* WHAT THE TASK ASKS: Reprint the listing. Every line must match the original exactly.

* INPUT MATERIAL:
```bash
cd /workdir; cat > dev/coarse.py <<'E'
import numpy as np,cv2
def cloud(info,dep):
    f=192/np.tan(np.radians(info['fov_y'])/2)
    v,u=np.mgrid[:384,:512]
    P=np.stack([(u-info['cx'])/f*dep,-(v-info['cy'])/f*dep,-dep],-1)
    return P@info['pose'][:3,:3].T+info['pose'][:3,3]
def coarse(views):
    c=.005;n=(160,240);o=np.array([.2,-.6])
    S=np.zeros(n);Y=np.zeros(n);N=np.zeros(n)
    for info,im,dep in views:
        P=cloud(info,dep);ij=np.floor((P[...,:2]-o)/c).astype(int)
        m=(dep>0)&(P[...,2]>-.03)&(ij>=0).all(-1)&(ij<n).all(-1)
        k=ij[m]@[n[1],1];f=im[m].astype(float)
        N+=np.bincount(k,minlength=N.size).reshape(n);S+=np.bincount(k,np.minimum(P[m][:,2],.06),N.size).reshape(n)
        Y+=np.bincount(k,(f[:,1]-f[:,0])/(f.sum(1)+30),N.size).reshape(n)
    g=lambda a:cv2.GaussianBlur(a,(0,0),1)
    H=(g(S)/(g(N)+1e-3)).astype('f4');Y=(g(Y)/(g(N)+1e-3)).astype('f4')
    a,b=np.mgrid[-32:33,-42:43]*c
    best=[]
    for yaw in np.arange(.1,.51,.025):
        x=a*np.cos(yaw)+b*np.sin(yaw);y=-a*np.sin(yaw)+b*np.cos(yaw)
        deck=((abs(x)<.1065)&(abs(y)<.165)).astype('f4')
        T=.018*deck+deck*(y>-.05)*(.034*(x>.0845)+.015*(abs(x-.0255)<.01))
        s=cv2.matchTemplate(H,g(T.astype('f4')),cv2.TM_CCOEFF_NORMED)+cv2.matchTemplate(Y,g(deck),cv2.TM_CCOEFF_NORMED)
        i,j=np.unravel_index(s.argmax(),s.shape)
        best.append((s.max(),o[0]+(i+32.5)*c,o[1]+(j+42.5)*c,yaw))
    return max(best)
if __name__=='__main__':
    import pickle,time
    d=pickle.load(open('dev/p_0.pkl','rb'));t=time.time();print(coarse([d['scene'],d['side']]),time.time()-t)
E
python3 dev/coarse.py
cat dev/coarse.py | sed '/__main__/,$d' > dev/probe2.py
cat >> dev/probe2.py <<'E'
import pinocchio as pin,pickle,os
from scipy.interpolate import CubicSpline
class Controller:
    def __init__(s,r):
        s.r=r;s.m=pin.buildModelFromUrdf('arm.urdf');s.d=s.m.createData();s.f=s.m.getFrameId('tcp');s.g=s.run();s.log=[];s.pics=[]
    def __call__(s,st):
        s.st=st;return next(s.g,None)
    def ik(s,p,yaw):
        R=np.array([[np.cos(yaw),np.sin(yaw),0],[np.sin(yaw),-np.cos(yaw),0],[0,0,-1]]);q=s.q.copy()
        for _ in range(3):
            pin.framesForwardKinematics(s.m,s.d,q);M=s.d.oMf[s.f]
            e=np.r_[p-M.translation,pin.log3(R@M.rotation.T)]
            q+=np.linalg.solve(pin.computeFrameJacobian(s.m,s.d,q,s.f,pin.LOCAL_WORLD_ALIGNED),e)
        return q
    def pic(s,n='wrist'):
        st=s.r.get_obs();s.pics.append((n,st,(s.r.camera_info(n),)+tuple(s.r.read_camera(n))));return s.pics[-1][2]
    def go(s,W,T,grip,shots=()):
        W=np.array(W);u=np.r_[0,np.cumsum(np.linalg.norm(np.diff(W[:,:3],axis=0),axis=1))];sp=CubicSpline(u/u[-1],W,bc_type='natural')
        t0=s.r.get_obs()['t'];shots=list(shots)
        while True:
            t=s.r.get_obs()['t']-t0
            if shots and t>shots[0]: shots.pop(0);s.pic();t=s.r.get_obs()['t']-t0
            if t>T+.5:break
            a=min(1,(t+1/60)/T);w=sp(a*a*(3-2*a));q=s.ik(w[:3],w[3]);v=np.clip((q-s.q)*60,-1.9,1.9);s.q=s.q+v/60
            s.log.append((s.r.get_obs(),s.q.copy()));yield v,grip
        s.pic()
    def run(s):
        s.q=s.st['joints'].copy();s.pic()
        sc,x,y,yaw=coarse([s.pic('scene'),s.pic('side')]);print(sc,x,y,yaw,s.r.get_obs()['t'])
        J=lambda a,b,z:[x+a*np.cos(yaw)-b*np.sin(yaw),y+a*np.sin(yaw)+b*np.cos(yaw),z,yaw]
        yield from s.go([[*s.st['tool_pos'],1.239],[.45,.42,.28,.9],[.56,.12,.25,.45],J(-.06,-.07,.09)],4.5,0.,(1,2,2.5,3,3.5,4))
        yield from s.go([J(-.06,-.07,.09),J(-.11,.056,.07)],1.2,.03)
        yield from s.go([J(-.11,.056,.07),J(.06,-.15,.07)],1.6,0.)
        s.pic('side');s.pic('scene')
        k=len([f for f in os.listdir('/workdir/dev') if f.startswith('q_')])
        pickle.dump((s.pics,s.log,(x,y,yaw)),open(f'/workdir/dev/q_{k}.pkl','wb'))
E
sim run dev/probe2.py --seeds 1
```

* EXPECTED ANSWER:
```bash
cd /workdir; cat > dev/coarse.py <<'E'
import numpy as np,cv2
def cloud(info,dep):
    f=192/np.tan(np.radians(info['fov_y'])/2)
    v,u=np.mgrid[:384,:512]
    P=np.stack([(u-info['cx'])/f*dep,-(v-info['cy'])/f*dep,-dep],-1)
    return P@info['pose'][:3,:3].T+info['pose'][:3,3]
def coarse(views):
    c=.005;n=(160,240);o=np.array([.2,-.6])
    S=np.zeros(n);Y=np.zeros(n);N=np.zeros(n)
    for info,im,dep in views:
        P=cloud(info,dep);ij=np.floor((P[...,:2]-o)/c).astype(int)
        m=(dep>0)&(P[...,2]>-.03)&(ij>=0).all(-1)&(ij<n).all(-1)
        k=ij[m]@[n[1],1];f=im[m].astype(float)
        N+=np.bincount(k,minlength=N.size).reshape(n);S+=np.bincount(k,np.minimum(P[m][:,2],.06),N.size).reshape(n)
        Y+=np.bincount(k,(f[:,1]-f[:,0])/(f.sum(1)+30),N.size).reshape(n)
    g=lambda a:cv2.GaussianBlur(a,(0,0),1)
    H=(g(S)/(g(N)+1e-3)).astype('f4');Y=(g(Y)/(g(N)+1e-3)).astype('f4')
    a,b=np.mgrid[-32:33,-42:43]*c
    best=[]
    for yaw in np.arange(.1,.51,.025):
        x=a*np.cos(yaw)+b*np.sin(yaw);y=-a*np.sin(yaw)+b*np.cos(yaw)
        deck=((abs(x)<.1065)&(abs(y)<.165)).astype('f4')
        T=.018*deck+deck*(y>-.05)*(.034*(x>.0845)+.015*(abs(x-.0255)<.01))
        s=cv2.matchTemplate(H,g(T.astype('f4')),cv2.TM_CCOEFF_NORMED)+cv2.matchTemplate(Y,g(deck),cv2.TM_CCOEFF_NORMED)
        i,j=np.unravel_index(s.argmax(),s.shape)
        best.append((s.max(),o[0]+(i+32.5)*c,o[1]+(j+42.5)*c,yaw))
    return max(best)
if __name__=='__main__':
    import pickle,time
    d=pickle.load(open('dev/p_0.pkl','rb'));t=time.time();print(coarse([d['scene'],d['side']]),time.time()-t)
E
python3 dev/coarse.py
cat dev/coarse.py | sed '/__main__/,$d' > dev/probe2.py
cat >> dev/probe2.py <<'E'
import pinocchio as pin,pickle,os
from scipy.interpolate import CubicSpline
class Controller:
    def __init__(s,r):
        s.r=r;s.m=pin.buildModelFromUrdf('arm.urdf');s.d=s.m.createData();s.f=s.m.getFrameId('tcp');s.g=s.run();s.log=[];s.pics=[]
    def __call__(s,st):
        s.st=st;return next(s.g,None)
    def ik(s,p,yaw):
        R=np.array([[np.cos(yaw),np.sin(yaw),0],[np.sin(yaw),-np.cos(yaw),0],[0,0,-1]]);q=s.q.copy()
        for _ in range(3):
            pin.framesForwardKinematics(s.m,s.d,q);M=s.d.oMf[s.f]
            e=np.r_[p-M.translation,pin.log3(R@M.rotation.T)]
            q+=np.linalg.solve(pin.computeFrameJacobian(s.m,s.d,q,s.f,pin.LOCAL_WORLD_ALIGNED),e)
        return q
    def pic(s,n='wrist'):
        st=s.r.get_obs();s.pics.append((n,st,(s.r.camera_info(n),)+tuple(s.r.read_camera(n))));return s.pics[-1][2]
    def go(s,W,T,grip,shots=()):
        W=np.array(W);u=np.r_[0,np.cumsum(np.linalg.norm(np.diff(W[:,:3],axis=0),axis=1))];sp=CubicSpline(u/u[-1],W,bc_type='natural')
        t0=s.r.get_obs()['t'];shots=list(shots)
        while True:
            t=s.r.get_obs()['t']-t0
            if shots and t>shots[0]: shots.pop(0);s.pic();t=s.r.get_obs()['t']-t0
            if t>T+.5:break
            a=min(1,(t+1/60)/T);w=sp(a*a*(3-2*a));q=s.ik(w[:3],w[3]);v=np.clip((q-s.q)*60,-1.9,1.9);s.q=s.q+v/60
            s.log.append((s.r.get_obs(),s.q.copy()));yield v,grip
        s.pic()
    def run(s):
        s.q=s.st['joints'].copy();s.pic()
        sc,x,y,yaw=coarse([s.pic('scene'),s.pic('side')]);print(sc,x,y,yaw,s.r.get_obs()['t'])
        J=lambda a,b,z:[x+a*np.cos(yaw)-b*np.sin(yaw),y+a*np.sin(yaw)+b*np.cos(yaw),z,yaw]
        yield from s.go([[*s.st['tool_pos'],1.239],[.45,.42,.28,.9],[.56,.12,.25,.45],J(-.06,-.07,.09)],4.5,0.,(1,2,2.5,3,3.5,4))
        yield from s.go([J(-.06,-.07,.09),J(-.11,.056,.07)],1.2,.03)
        yield from s.go([J(-.11,.056,.07),J(.06,-.15,.07)],1.6,0.)
        s.pic('side');s.pic('scene')
        k=len([f for f in os.listdir('/workdir/dev') if f.startswith('q_')])
        pickle.dump((s.pics,s.log,(x,y,yaw)),open(f'/workdir/dev/q_{k}.pkl','wb'))
E
sim run dev/probe2.py --seeds 1
```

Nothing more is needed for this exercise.